Dans la ville de Trappes, du moins dans mon quartier et ses alentours, on se connaissait tous. De nombreuses communautés cohabitaient : Afrique du Nord, Afrique subsaharienne, Asie, Europe de l’Est… formant un méli-mélo très cosmopolite. Mes parents nous confiaient souvent à des voisins et l’été, ma sœur et moi retrouvions nos amis dans des espaces verts, à la piscine ou dans ce qu’on appelait le Square. C’était si divers qu’on se reconnaissait forcément en quelqu’un. Alors, lorsque nous avons déménagé à la campagne, nous nous sommes retrouvés la seconde famille noire à habiter là.

Il y avait environ 900 habitants (donc bien moins qu’à Trappes). La majorité n’était pas « issue de la diversité ». En sixième (au collège de Rambouillet, la ville la plus proche), j’étais la seule Noire de ma classe avec une fille métisse qui est devenue mon amie. Pareil pour ma sœur en primaire. Pour la première fois, j’ai fait face à l’ignorance de certains. J’avais souvent l’impression d’être la dernière attraction en vogue, le sujet de drôles de questions : « Dis, est-ce que tu deviens complètement bleue quand tu bronzes ? » Ou : « Puisque la couleur noire attire les rayons du soleil, t’as jamais froid en hiver ? » J’étais abasourdie, mais rarement en colère. J’essayais de ne pas leur en vouloir d’être curieux et de poser des questions, aussi saugrenues soient-elles. J’étais surtout attristée de remarquer que le manque de diversité dans les villages alentours créait autant d’ignorance.

Certains s’offusquent que leurs blagues finissent par me déranger

Le jour où je suis venue coiffée d’une afro au collège, tout le monde a voulu toucher mes cheveux, comme s’il s’agissait d’une créature toute nouvelle, venue d’un ailleurs mystérieux. Une de mes camarades de classe – blanche – que je connaissais à peine a même fourré sa main dans mes cheveux, en toute tranquillité, prétendant qu’elle « n’avait pas pu s’en empêcher », à croire que sa main était dotée d’une conscience propre !

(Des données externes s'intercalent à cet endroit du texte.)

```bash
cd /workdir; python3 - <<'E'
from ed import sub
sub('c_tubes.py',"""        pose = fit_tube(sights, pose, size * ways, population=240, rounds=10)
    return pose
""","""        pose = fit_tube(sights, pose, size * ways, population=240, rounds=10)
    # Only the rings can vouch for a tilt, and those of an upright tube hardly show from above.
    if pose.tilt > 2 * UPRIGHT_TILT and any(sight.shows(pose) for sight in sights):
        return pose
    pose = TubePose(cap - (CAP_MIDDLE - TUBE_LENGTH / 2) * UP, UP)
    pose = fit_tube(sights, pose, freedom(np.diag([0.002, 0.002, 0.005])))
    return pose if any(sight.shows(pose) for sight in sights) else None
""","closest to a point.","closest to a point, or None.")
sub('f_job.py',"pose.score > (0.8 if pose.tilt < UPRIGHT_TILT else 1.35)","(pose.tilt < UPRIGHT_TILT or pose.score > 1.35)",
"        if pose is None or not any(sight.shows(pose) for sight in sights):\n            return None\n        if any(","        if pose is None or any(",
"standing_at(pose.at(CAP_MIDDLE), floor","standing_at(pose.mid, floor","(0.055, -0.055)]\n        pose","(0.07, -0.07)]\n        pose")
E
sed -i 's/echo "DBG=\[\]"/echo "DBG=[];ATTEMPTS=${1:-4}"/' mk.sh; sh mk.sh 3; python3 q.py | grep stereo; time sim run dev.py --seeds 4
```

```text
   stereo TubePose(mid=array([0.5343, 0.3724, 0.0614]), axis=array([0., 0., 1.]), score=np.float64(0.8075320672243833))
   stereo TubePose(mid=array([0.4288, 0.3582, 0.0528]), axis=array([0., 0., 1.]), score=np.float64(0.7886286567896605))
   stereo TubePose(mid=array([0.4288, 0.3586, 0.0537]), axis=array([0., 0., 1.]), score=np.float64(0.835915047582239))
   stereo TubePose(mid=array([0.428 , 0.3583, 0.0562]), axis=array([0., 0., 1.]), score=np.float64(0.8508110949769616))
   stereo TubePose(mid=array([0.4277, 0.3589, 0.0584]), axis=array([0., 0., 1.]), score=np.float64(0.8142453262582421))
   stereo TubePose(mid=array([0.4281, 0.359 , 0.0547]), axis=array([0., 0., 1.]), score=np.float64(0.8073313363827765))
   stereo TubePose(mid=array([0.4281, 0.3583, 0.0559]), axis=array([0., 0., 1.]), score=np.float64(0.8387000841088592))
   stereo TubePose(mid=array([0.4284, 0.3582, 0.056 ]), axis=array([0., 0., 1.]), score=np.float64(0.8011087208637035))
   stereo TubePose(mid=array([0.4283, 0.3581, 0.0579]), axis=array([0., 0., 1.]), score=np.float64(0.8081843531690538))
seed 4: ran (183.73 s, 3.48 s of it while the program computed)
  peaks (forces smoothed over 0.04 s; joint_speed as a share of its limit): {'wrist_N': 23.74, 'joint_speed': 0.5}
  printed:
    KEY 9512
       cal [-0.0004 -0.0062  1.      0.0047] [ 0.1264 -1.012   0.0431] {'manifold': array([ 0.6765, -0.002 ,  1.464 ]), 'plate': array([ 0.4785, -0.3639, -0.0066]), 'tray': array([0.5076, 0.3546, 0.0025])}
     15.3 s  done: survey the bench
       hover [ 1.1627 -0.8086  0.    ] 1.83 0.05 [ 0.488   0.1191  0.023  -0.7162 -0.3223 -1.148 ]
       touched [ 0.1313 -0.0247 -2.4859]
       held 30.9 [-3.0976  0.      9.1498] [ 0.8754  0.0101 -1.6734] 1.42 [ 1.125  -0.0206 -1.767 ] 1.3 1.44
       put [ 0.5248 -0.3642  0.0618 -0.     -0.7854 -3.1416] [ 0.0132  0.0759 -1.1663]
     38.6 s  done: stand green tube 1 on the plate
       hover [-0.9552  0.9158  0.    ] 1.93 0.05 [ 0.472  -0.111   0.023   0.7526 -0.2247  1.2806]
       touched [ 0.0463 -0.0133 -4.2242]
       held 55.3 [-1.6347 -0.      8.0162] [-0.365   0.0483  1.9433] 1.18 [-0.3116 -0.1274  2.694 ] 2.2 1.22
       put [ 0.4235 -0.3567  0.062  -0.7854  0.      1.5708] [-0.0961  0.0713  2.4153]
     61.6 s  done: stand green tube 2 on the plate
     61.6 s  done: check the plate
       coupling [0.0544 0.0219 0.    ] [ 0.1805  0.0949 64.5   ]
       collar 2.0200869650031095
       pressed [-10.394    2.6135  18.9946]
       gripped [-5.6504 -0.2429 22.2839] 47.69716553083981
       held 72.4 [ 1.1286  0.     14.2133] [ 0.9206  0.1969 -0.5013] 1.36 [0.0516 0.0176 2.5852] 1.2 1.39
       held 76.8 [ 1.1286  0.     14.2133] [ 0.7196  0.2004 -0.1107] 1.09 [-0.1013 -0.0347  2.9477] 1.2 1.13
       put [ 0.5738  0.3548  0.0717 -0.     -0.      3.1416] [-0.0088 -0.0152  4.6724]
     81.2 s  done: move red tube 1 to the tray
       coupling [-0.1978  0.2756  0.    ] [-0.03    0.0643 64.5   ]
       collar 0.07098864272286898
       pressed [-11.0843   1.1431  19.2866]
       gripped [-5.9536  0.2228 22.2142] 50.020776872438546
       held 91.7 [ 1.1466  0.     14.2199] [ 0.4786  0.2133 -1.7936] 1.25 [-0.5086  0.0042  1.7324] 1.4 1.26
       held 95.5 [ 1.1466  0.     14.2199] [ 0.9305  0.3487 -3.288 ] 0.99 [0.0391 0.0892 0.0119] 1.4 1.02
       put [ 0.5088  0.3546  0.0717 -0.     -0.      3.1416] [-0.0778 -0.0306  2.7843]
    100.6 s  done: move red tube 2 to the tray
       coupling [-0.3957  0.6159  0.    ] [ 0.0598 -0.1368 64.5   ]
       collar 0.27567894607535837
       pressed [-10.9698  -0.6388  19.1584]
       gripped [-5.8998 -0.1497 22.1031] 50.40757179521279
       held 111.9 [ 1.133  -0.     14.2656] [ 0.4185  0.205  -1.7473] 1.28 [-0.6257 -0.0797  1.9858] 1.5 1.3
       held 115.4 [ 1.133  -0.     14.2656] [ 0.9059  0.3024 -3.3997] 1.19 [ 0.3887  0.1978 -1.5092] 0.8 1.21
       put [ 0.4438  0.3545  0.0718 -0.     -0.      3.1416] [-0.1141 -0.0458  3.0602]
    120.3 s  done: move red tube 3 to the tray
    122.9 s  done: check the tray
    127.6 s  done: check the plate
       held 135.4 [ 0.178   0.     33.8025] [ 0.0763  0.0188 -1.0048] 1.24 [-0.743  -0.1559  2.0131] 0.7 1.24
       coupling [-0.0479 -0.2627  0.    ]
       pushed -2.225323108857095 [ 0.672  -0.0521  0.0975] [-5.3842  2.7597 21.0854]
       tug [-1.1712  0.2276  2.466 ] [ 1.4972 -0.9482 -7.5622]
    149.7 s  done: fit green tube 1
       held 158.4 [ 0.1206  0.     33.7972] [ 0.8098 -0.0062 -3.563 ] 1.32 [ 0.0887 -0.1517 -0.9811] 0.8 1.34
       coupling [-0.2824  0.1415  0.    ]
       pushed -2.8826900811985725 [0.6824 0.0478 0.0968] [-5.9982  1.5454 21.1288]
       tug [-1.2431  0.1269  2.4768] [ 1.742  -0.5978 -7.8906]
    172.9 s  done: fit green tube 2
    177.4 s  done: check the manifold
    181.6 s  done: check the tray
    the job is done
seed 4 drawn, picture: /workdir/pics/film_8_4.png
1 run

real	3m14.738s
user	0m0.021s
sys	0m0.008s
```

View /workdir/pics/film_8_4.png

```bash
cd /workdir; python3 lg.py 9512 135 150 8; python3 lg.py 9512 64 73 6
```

Être en minorité à Rambouillet, c’est aussi se prendre plein de blagues au sujet de sa couleur de peau. Je ne suis pas susceptible et même plutôt bon public, je ne les prends pas au sérieux. Néanmoins, ce qui a tendance à me déranger, c’est qu’elles deviennent répétitives, lourdes et régulières. Je ne fais pas souvent de réflexions, parce que certains s’offusquent que leurs blagues recyclées finissent par me déranger. Ils se vexent presque. Alors je laisse couler. Même quand ça ne me fait plus rire. Même quand ça m’énerve.

Le racisme c’est pas qu’à la campagne : Sally en a fait les frais en quittant la banlieue pour déménager à Paris. Elle a découvert le racisme à l’école, et ne s’est pas laissée faire.

Malgré ces quelques épisodes, je ne me sens pas marginalisée non plus, surtout depuis que je suis au lycée. On y est plus nombreux, c’est plus divers, on voit de tout. La plupart des gens sont plus matures, beaucoup veulent échanger à propos de nos cultures et d’autres sujets. Au collège, il y a une phrase que j’ai souvent entendue de la part de quelques amies : « J’adorerais être Noire. » Je crois qu’elles ne voient là que les cheveux crépus, bouclés, frisés, les coiffures en tous genres très colorées, la musique entraînante… Peut-être qu’on leur paraît « exotiques ». Il y a tant de choses qu’elles oublient, quand il s’agit d’être Noir(e) à Orcemont, à Rambouillet… en France.